In 1945 while studying for a degree in Thomistic Philosophy at the Catholic University in Washington, D.C, I had the incredible privilege of sharing the wisdom of such greats as Fulton. J. Sheen, Ignatius Smith, the scholarly Dominican priest (who was my mentor), Fr.Robert Slavin, the Silver Tongued Cosmologist, , Fr. Charles Hart, the international Ontologist and so many others. They opened our minds to the great thinkers of History and to the consequences of such thinking. We learned of Occam’s Razor and Categorical Imperatives and Principles of Non-contradiction. But throughout all our studies there was the omnipresence of the Angelic Doctor, Thomas Aquinas, whose spirit seemed to dominate everything we read and assessed.

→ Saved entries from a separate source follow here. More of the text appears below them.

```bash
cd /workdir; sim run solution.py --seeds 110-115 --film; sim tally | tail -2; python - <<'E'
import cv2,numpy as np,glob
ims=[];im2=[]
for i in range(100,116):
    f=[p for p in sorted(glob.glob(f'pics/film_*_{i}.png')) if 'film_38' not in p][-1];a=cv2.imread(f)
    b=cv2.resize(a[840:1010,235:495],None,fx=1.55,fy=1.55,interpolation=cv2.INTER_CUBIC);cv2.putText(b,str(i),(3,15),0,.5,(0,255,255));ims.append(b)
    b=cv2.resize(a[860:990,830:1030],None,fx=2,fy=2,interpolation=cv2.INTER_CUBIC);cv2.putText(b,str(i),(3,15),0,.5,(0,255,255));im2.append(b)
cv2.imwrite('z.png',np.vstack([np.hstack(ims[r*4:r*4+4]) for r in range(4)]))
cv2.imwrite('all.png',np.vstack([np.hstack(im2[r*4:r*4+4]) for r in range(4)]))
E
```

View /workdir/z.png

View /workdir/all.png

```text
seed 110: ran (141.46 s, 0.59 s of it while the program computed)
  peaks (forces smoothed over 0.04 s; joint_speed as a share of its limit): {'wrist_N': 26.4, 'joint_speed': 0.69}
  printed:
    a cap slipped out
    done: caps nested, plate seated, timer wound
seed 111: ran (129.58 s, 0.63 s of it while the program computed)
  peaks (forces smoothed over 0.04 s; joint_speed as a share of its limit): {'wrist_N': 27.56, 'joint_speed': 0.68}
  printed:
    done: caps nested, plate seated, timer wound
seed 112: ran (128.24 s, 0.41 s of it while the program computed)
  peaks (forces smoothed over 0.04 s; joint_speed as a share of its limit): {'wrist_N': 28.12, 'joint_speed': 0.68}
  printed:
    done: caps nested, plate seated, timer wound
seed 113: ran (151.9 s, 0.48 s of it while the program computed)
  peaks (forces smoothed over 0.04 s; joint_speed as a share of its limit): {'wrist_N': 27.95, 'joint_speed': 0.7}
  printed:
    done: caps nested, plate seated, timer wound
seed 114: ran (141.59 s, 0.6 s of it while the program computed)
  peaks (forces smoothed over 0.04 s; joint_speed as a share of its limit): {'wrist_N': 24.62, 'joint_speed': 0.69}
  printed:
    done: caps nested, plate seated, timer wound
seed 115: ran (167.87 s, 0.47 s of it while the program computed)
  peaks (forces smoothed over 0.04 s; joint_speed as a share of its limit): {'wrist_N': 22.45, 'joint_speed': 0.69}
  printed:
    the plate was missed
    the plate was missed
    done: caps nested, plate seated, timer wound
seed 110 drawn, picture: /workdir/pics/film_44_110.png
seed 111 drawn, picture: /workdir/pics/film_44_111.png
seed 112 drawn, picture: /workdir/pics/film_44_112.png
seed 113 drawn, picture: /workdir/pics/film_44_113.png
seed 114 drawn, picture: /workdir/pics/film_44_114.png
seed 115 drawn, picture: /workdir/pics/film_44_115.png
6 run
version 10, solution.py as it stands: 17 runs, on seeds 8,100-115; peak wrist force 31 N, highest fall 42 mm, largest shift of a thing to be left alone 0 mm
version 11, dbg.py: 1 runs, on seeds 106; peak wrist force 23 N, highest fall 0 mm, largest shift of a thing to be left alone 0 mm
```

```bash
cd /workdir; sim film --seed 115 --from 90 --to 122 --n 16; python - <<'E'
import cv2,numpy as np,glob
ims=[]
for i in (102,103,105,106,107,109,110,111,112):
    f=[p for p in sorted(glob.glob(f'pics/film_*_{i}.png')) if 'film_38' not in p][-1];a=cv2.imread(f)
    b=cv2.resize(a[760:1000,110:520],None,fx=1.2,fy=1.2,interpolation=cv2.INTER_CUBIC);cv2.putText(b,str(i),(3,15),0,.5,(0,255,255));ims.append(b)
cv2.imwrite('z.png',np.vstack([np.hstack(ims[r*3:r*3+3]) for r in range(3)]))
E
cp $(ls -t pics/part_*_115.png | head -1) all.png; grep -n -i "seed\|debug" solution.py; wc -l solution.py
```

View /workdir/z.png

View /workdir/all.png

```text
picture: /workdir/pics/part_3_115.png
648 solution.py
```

While I have forgotten most of what I heard from those days, I have incorporated a cognitive “Thomistic piece” which might be a mutation of his thinking (or even a “rumor”). However, it has made much sense to me. He reputedly [1] said: “Never deny. Seldom affirm. Always distinguish.” Rumor or not, using this little schema allows one to attempt to answer the question: “Can one be a homosexual and a practicing Catholic the same time?” I think that one can use the “distinction” element for even rudimentary insight into the “truth” of the question and the answer.
For example, what does homosexual in this question mean? Does it mean merely the tendency [2] to same sex attraction? Does it mean actively practicing same sex behavior as a pattern? Does it mean an intellectual, political, psychological, even religious acceptance of the whole “Gay” [3] agenda? Does it speak of homosexuals living in a same sex union?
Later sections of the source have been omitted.